King’s renditions of both stories is not to emphasize the importance and belief of one story over the other in its content? Instead, King is stressing the importance of the storytelling strategies and how they might influence the interpretation and absorption by the people its told to.

What other storytelling strategies might influence readers?

Can you think of any other ways storytelling strategies were used to control, dispossess, or sway peoples do so something or believe in something that they would not normally do?

 

Bibliography:

“Book of Genesis.” Wikipedia. n.p. 5 February 2015. http://en.wikipedia.org/wiki/Book_of_Genesis

“Creation Stories: Canadian First Nations.” Native Creation Myths. n.p. 5 February 2015. http://www.sd91.bc.ca/frenchj/Students/Creation%20Stories%20First%20Nations.html

King, Thomas. The Truth About Stories. Toronto: House of Anansi Press, 2003.

“Thomas King Quotes.” Meetville.com. n.p. 5 February 2015. http://meetville.com/quotes/author/thomas-king/page1

 

2 thoughts on “The Power of Storytelling Strategies

  1. jpellegrino

    Hi Laura,

    I like what you discussed in this blog post.

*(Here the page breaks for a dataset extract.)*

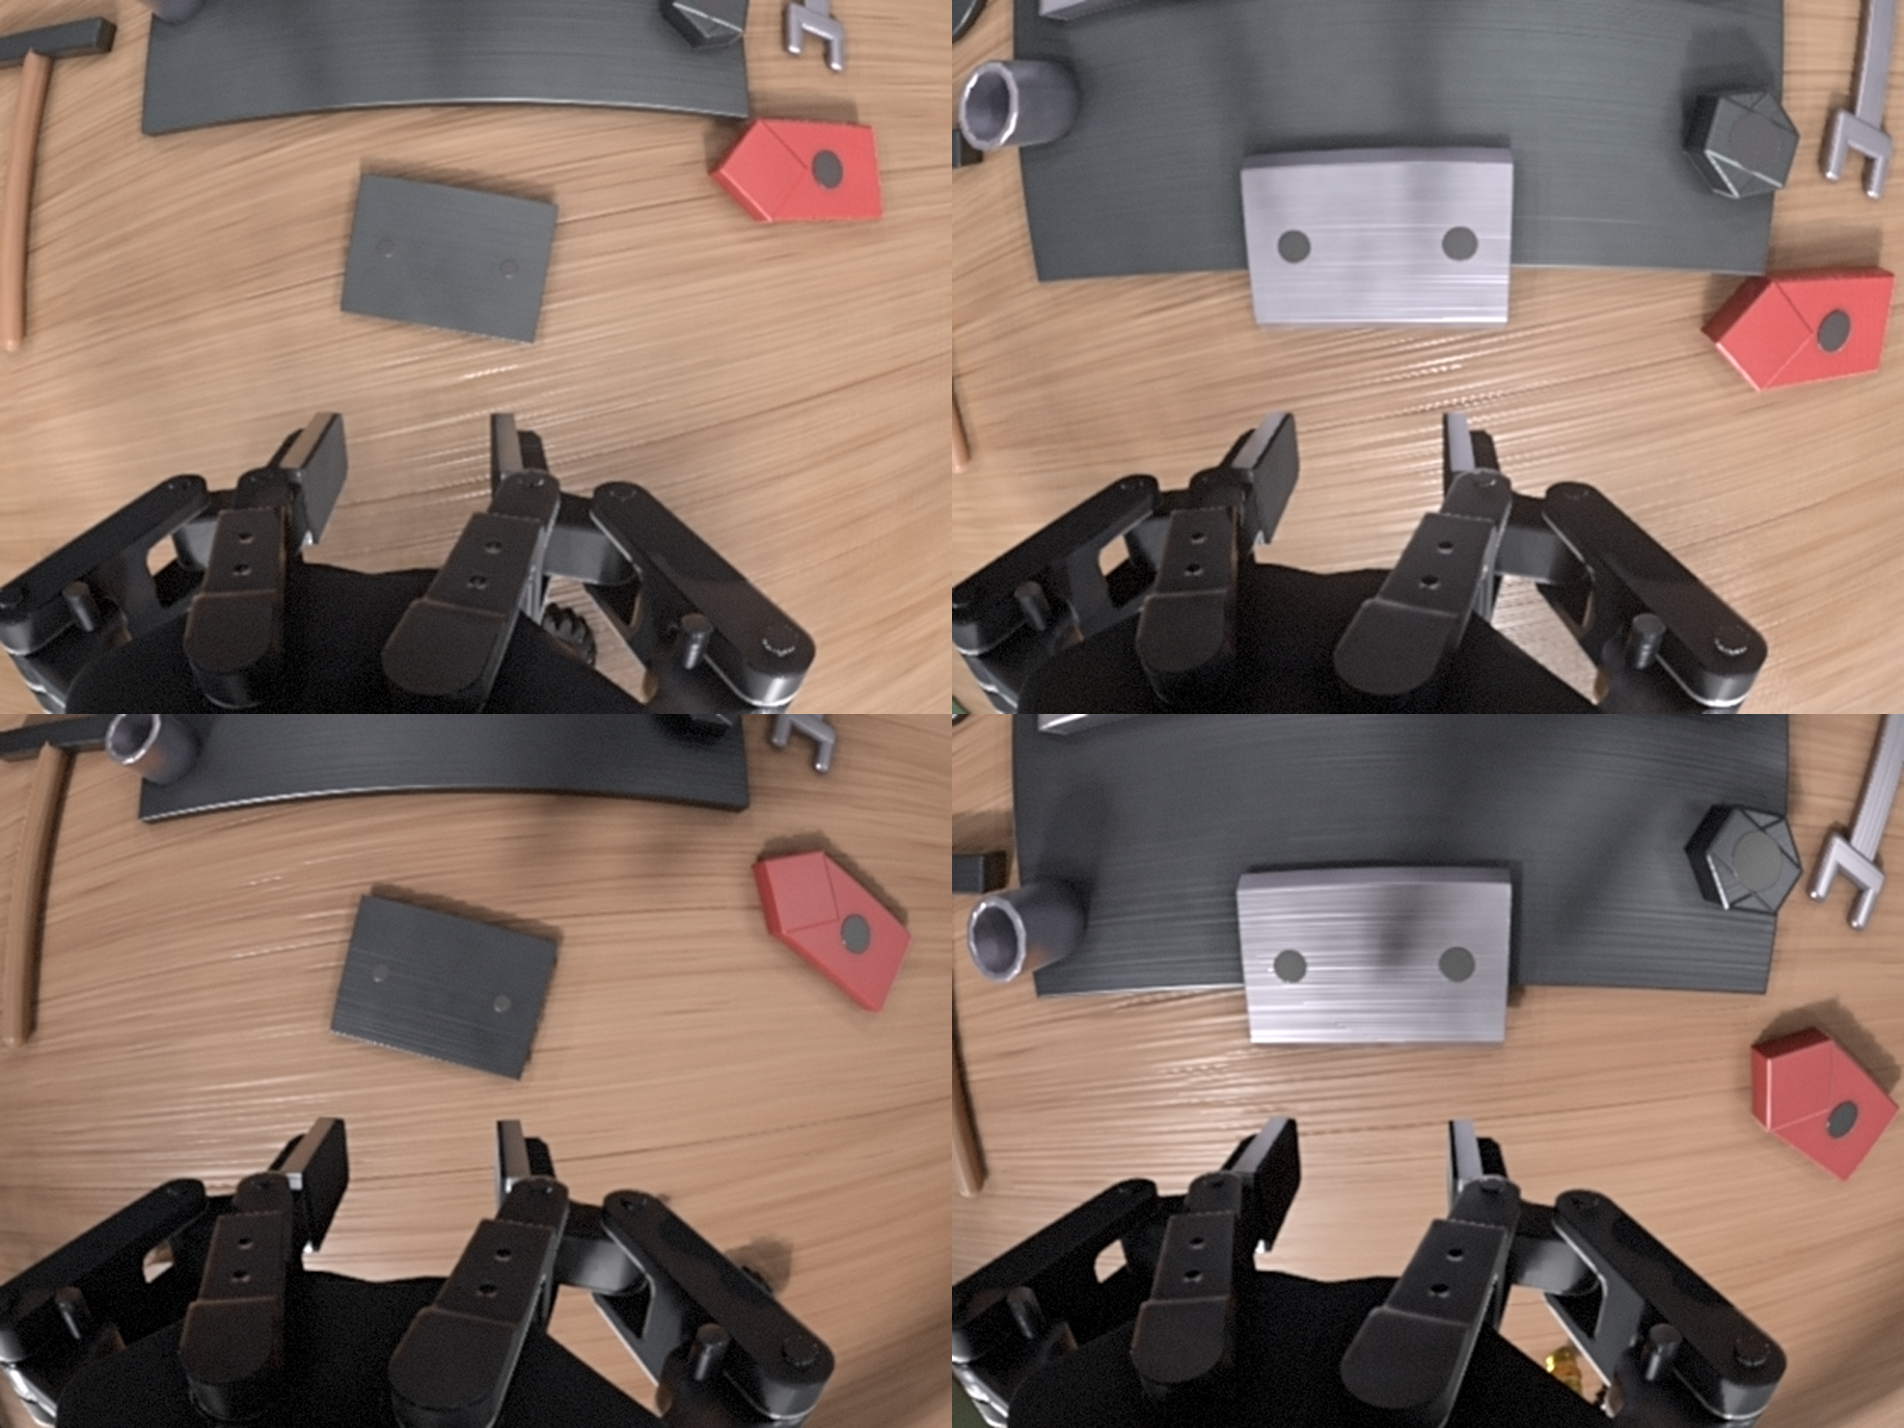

In fact, I touch on a lot of your points in my blog post response to the other Jessica. Your idea that King does not emphasize the content of the story as much as he emphasizes the way in which he tells the story is something I believe too. More specifically, I think that his ability to create different tones in each story allows us to see how stories can and are defined by whom they are told by. When you point to the Western missionaries in your blog post, I for some reason am reminded of the Residential School System. I think I am reminded of this time in history because it was a point at which many Native peoples believed in something and did things “that they would not normally do.” What I mean by this is that Native peoples were made to think that they were going to be taken care of by the school system and that they were going away to a place to learn how to become “accepted.” Furthermore, the “stories” in which the church told the Native peoples and their children in order to get them to the Residential Schools were probably made to sound authoritarian and therefore, more believable. Another thing I want to point out here is that the Native people were probably more inclined to submit and believe that which the “authoritative” church people were conveying because of the way in which they said their fabricated story of how the Native children would be treated.

    While we may not like to think that we, ourselves use storytelling strategies to make our stories sound more believable, I think that we all do. For example, when writing a paper for a class at UBC, a student might take on a more formal way of writing. On the other hand, the way in which someone might convey a story to a classmate might be different than the way they tell a story to a teacher or parent. The different uses of rhetoric are something that I think King’s dichotomies encapsulates. Because of that, I think it is safe to say that the points of his stories aren’t as important as the way he actually does the storytelling. With that being said however, I also think that like you said, the point of his storytelling is to make us think about how these strategies might influence the absorption, understanding, belief and interpretation of their audiences.